7.3 Dynamic waiting and retry mechanism

def safe_touch(template, max_retry=3):
    for i in range(max_retry):
        if exists(template):
            touch(template)
            return True
        sleep(1)
    raise Exception(f"未找到元素: {template}")

7.4 Template update strategy

After the interface is revised, the recognition will fail. You can create a template warehouse and check the version before execution. Advanced usage: Write "self-healing" logic to automatically trigger a screenshot callback when image matching fails, and update the template through manual or image algorithms.

try:
    touch(Template("comment.png"))
except TargetNotFoundError:
    snapshot(filename="error_screen.png")
    # 上报到监控平台,通知人工介入

8. Advanced skills and summary

  • Report Generation: The Airtest script will be generated in the current directory after runninglog/, which contains HTML reports and screenshots of each step for easy debugging.
  • Cross-platform: Airtest also supports automation of iOS (requires WebDriverAgent and Mac) and Windows window programs.
  • Embedded pytest: Airtest operations can be encapsulated into pytest test cases and included in the continuous integration pipeline.

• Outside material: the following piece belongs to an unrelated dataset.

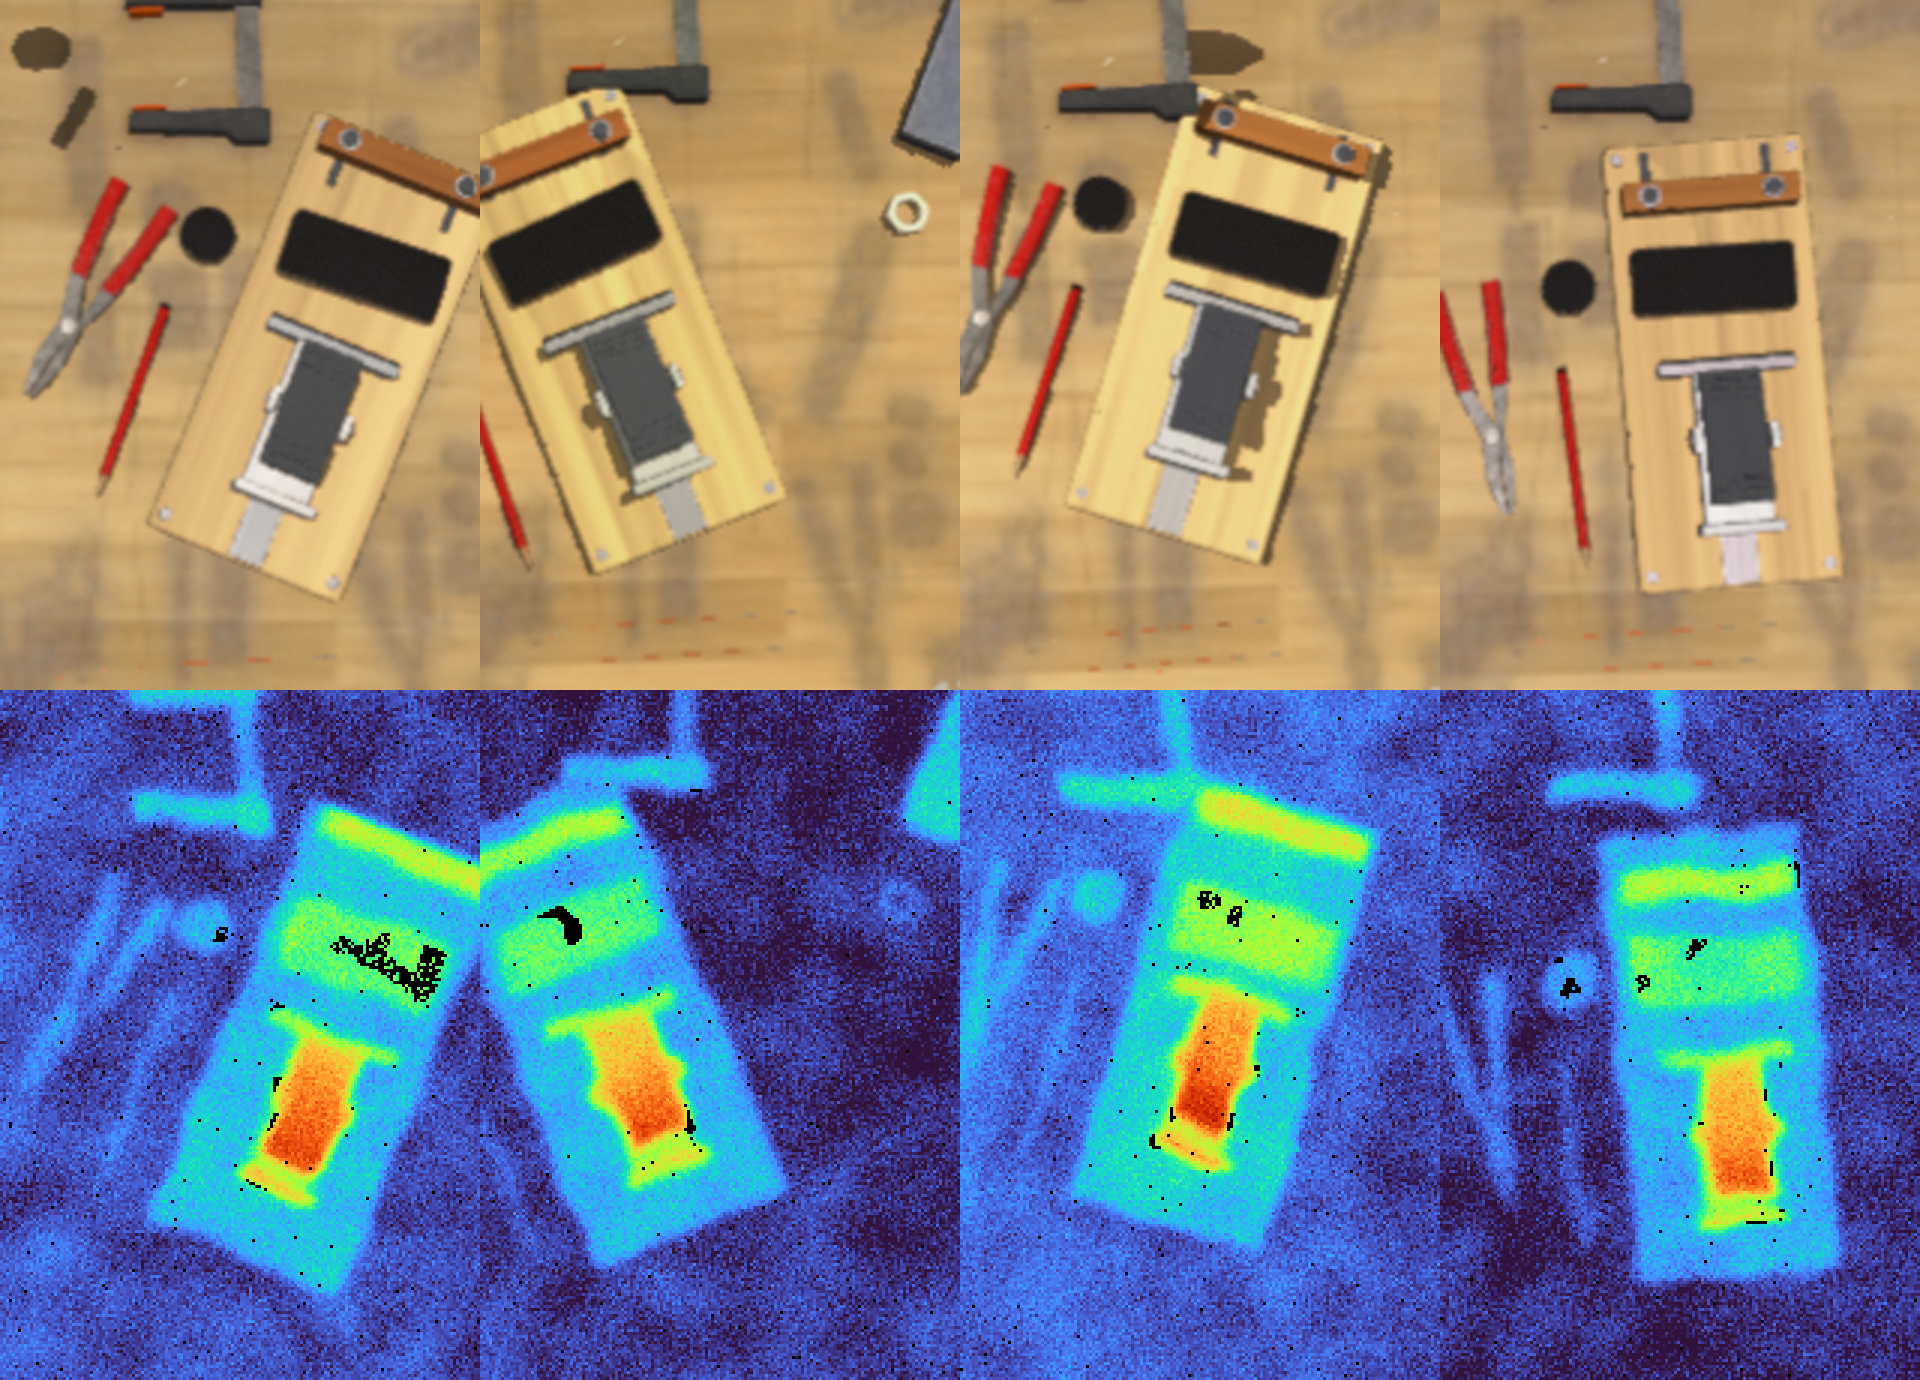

In dual-engine mode, we have truly achieved "the best of both worlds": the closed graphics of the game are captured using image recognition, and the dynamic list of the native app is accurately captured using Poco. Coupled with Douyin's actual scripts and risk control optimization, this solution can be directly migrated to actual scenarios such as live broadcast monitoring, content review automation, and social operation tools.

Now, open your IDE, connect your phone, and try usingtouch(Template("xxx.png"))Write the first line of automation code - there is no need to delve into the UI source code, and there is no need to read hundreds of pages of control documents. WYSIWYG automation starts with Airtest.